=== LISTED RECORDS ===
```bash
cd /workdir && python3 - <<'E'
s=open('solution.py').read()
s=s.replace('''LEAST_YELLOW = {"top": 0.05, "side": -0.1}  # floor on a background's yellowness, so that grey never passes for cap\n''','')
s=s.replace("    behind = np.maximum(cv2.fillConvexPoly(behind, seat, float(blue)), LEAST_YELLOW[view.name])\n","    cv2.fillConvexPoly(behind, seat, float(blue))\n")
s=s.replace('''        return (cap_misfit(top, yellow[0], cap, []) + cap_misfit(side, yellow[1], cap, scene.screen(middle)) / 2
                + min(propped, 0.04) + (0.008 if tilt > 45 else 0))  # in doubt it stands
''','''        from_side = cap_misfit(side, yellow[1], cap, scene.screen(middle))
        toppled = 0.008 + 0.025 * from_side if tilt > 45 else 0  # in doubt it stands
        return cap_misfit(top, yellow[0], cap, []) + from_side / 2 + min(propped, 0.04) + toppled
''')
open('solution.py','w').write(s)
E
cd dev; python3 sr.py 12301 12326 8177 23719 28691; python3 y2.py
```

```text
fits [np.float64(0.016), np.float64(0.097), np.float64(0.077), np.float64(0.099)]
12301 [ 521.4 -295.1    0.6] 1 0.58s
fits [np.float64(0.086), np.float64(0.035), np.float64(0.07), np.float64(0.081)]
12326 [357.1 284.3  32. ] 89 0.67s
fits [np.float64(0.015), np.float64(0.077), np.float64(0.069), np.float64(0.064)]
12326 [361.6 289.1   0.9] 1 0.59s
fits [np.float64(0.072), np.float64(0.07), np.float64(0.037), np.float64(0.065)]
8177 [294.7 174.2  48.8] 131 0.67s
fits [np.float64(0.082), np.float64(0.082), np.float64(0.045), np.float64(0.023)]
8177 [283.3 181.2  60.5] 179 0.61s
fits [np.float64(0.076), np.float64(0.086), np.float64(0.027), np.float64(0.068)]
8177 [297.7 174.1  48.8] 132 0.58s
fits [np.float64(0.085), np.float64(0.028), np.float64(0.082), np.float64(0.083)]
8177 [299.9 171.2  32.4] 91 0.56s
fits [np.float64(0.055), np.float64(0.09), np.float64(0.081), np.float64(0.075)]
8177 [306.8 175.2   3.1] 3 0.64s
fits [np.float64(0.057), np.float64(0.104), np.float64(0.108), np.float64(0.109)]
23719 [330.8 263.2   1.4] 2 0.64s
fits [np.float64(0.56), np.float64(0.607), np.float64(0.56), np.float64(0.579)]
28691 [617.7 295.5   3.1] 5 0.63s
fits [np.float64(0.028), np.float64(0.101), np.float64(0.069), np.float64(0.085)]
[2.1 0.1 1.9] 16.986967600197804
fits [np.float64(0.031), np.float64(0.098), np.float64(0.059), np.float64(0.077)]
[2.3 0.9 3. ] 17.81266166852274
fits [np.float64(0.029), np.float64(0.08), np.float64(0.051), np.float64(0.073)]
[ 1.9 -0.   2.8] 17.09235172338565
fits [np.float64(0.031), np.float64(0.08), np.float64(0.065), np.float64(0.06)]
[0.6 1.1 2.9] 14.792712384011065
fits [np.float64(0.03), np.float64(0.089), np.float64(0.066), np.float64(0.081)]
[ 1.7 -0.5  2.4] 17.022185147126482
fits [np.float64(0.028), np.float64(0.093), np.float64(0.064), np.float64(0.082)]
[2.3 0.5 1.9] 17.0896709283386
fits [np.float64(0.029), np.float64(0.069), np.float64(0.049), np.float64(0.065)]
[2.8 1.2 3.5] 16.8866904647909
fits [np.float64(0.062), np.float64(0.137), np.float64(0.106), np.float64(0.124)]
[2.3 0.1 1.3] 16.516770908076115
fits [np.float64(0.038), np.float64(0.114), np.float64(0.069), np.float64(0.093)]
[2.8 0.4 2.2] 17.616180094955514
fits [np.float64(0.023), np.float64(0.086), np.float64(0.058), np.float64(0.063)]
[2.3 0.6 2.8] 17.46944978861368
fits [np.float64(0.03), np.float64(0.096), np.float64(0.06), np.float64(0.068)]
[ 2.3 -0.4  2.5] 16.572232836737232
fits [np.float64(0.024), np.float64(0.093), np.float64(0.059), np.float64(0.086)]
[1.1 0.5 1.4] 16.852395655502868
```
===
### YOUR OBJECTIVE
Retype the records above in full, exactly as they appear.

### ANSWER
```bash
cd /workdir && python3 - <<'E'
s=open('solution.py').read()
s=s.replace('''LEAST_YELLOW = {"top": 0.05, "side": -0.1}  # floor on a background's yellowness, so that grey never passes for cap\n''','')
s=s.replace("    behind = np.maximum(cv2.fillConvexPoly(behind, seat, float(blue)), LEAST_YELLOW[view.name])\n","    cv2.fillConvexPoly(behind, seat, float(blue))\n")
s=s.replace('''        return (cap_misfit(top, yellow[0], cap, []) + cap_misfit(side, yellow[1], cap, scene.screen(middle)) / 2
                + min(propped, 0.04) + (0.008 if tilt > 45 else 0))  # in doubt it stands
''','''        from_side = cap_misfit(side, yellow[1], cap, scene.screen(middle))
        toppled = 0.008 + 0.025 * from_side if tilt > 45 else 0  # in doubt it stands
        return cap_misfit(top, yellow[0], cap, []) + from_side / 2 + min(propped, 0.04) + toppled
''')
open('solution.py','w').write(s)
E
cd dev; python3 sr.py 12301 12326 8177 23719 28691; python3 y2.py
```

```text
fits [np.float64(0.016), np.float64(0.097), np.float64(0.077), np.float64(0.099)]
12301 [ 521.4 -295.1    0.6] 1 0.58s
fits [np.float64(0.086), np.float64(0.035), np.float64(0.07), np.float64(0.081)]
12326 [357.1 284.3  32. ] 89 0.67s
fits [np.float64(0.015), np.float64(0.077), np.float64(0.069), np.float64(0.064)]
12326 [361.6 289.1   0.9] 1 0.59s
fits [np.float64(0.072), np.float64(0.07), np.float64(0.037), np.float64(0.065)]
8177 [294.7 174.2  48.8] 131 0.67s
fits [np.float64(0.082), np.float64(0.082), np.float64(0.045), np.float64(0.023)]
8177 [283.3 181.2  60.5] 179 0.61s
fits [np.float64(0.076), np.float64(0.086), np.float64(0.027), np.float64(0.068)]
8177 [297.7 174.1  48.8] 132 0.58s
fits [np.float64(0.085), np.float64(0.028), np.float64(0.082), np.float64(0.083)]
8177 [299.9 171.2  32.4] 91 0.56s
fits [np.float64(0.055), np.float64(0.09), np.float64(0.081), np.float64(0.075)]
8177 [306.8 175.2   3.1] 3 0.64s
fits [np.float64(0.057), np.float64(0.104), np.float64(0.108), np.float64(0.109)]
23719 [330.8 263.2   1.4] 2 0.64s
fits [np.float64(0.56), np.float64(0.607), np.float64(0.56), np.float64(0.579)]
28691 [617.7 295.5   3.1] 5 0.63s
fits [np.float64(0.028), np.float64(0.101), np.float64(0.069), np.float64(0.085)]
[2.1 0.1 1.9] 16.986967600197804
fits [np.float64(0.031), np.float64(0.098), np.float64(0.059), np.float64(0.077)]
[2.3 0.9 3. ] 17.81266166852274
fits [np.float64(0.029), np.float64(0.08), np.float64(0.051), np.float64(0.073)]
[ 1.9 -0.   2.8] 17.09235172338565
fits [np.float64(0.031), np.float64(0.08), np.float64(0.065), np.float64(0.06)]
[0.6 1.1 2.9] 14.792712384011065
fits [np.float64(0.03), np.float64(0.089), np.float64(0.066), np.float64(0.081)]
[ 1.7 -0.5  2.4] 17.022185147126482
fits [np.float64(0.028), np.float64(0.093), np.float64(0.064), np.float64(0.082)]
[2.3 0.5 1.9] 17.0896709283386
fits [np.float64(0.029), np.float64(0.069), np.float64(0.049), np.float64(0.065)]
[2.8 1.2 3.5] 16.8866904647909
fits [np.float64(0.062), np.float64(0.137), np.float64(0.106), np.float64(0.124)]
[2.3 0.1 1.3] 16.516770908076115
fits [np.float64(0.038), np.float64(0.114), np.float64(0.069), np.float64(0.093)]
[2.8 0.4 2.2] 17.616180094955514
fits [np.float64(0.023), np.float64(0.086), np.float64(0.058), np.float64(0.063)]
[2.3 0.6 2.8] 17.46944978861368
fits [np.float64(0.03), np.float64(0.096), np.float64(0.06), np.float64(0.068)]
[ 2.3 -0.4  2.5] 16.572232836737232
fits [np.float64(0.024), np.float64(0.093), np.float64(0.059), np.float64(0.086)]
[1.1 0.5 1.4] 16.852395655502868
```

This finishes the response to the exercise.